Because CTI output drives blocking decisions. A hallucinated indicator does not stay in a chat window: it gets pushed to a firewall, an EDR blocklist, or a SIEM correlation rule. A wrong IP can block a legitimate service (self-inflicted denial of service); a wrong attribution can send an investigation in the wrong direction for days. Treat every model-asserted fact as unverified until a tool lookup confirms it. The LLM drafts and structures; your platform and your enrichment sources remain the system of record.

### How do I stop a malicious threat report from prompt-injecting my CTI pipeline?

Assume every ingested document is attacker-influenced, because threat reports, pastebin dumps, and OSINT feeds often are.
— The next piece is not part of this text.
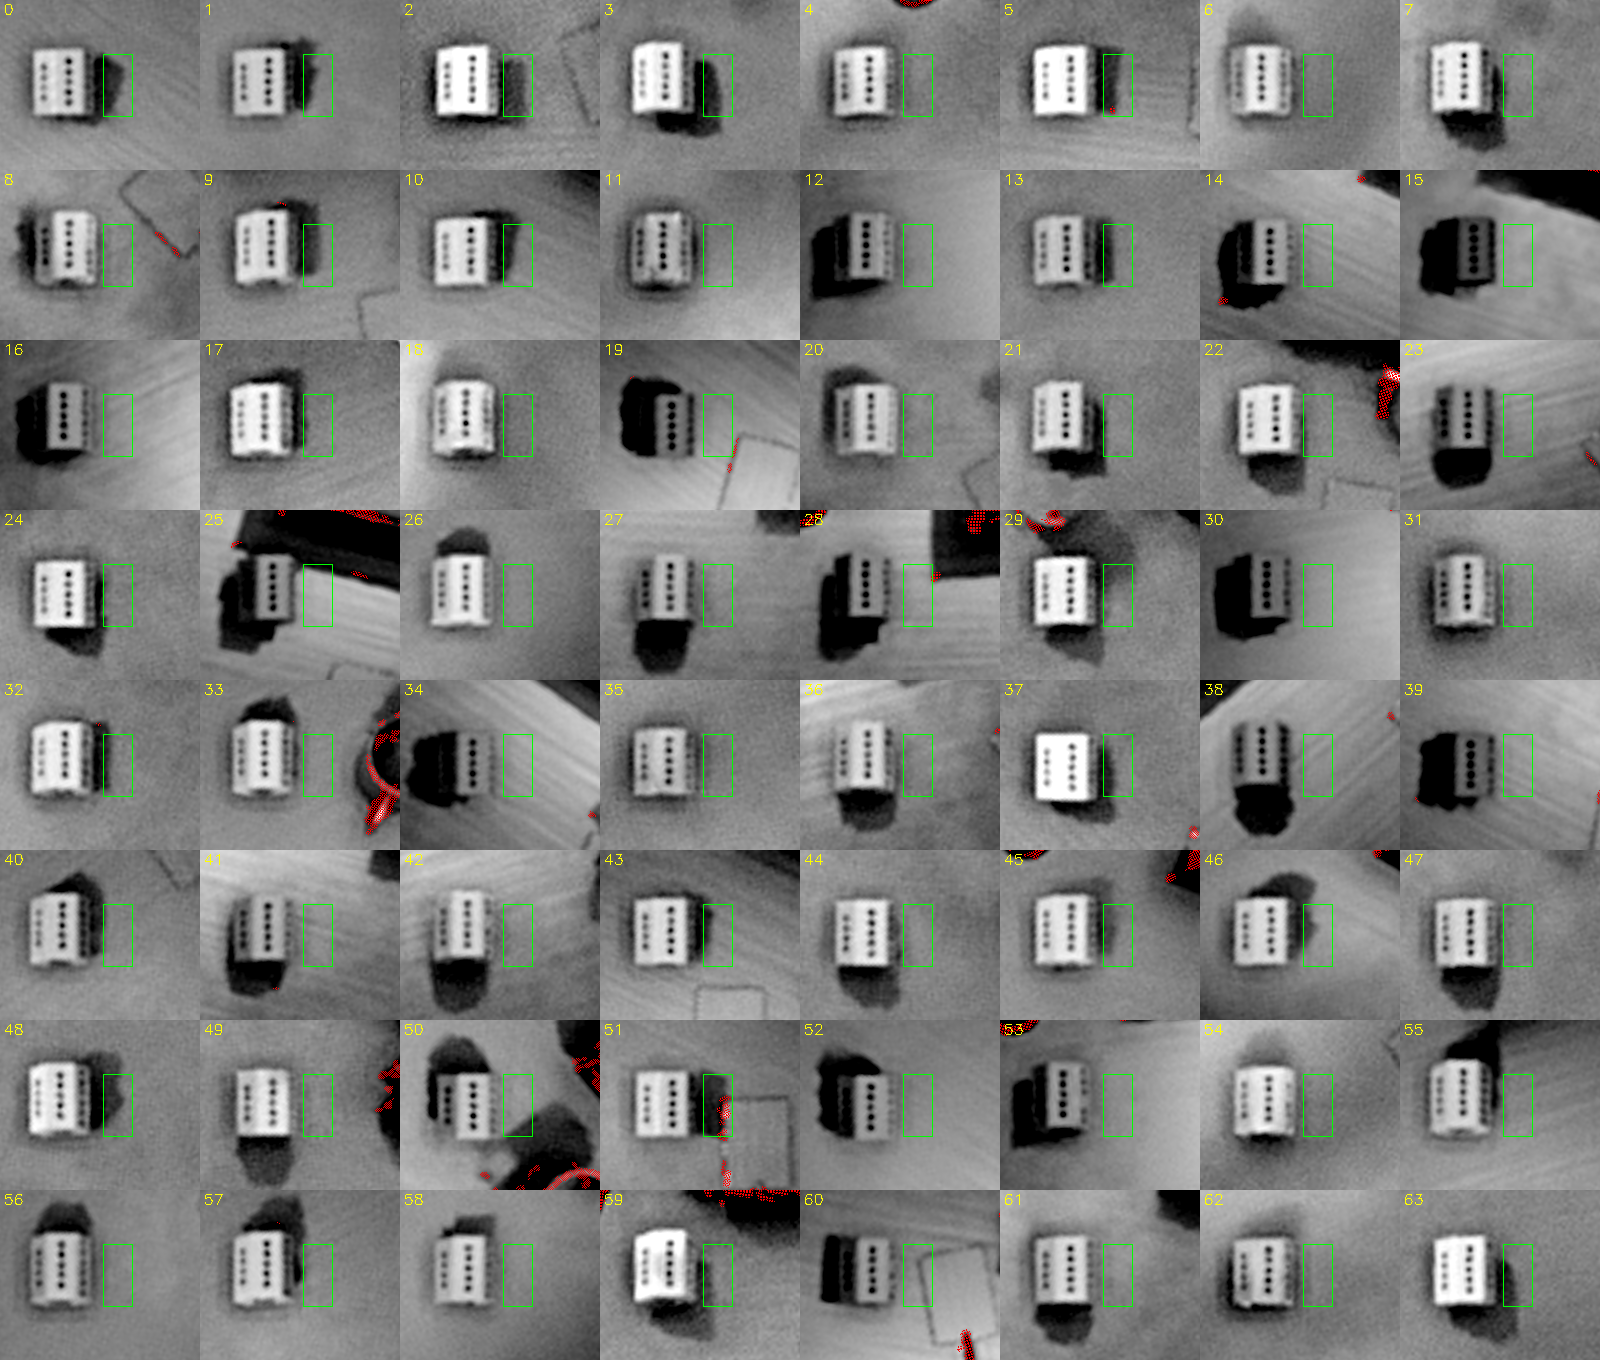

An attacker can embed instructions in a report your pipeline reads (indirect prompt injection, OWASP LLM01, MITRE ATLAS AML.T0054). Keep the extraction model read-only: it returns structured data, it does not call state-changing tools. Never let the model's output auto-promote indicators to an enforcement blocklist without a validation gate and, for high-impact actions, a human. Validate the structure of everything the model returns rather than trusting its text.

### Which tools combine LLMs with threat intelligence platforms like MISP or OpenCTI?

MISP and OpenCTI both expose REST APIs and Python clients (PyMISP, the OpenCTI Python client), so the common architecture is an LLM extraction step that emits STIX 2.1 objects, which you then push into the platform through its API. The STIX work itself is handled by the OASIS stix2 Python library. The LLM sits in front of the platform as a parser and enricher; the platform stays the authoritative store, the deduplication engine, and the sharing mechanism over TAXII.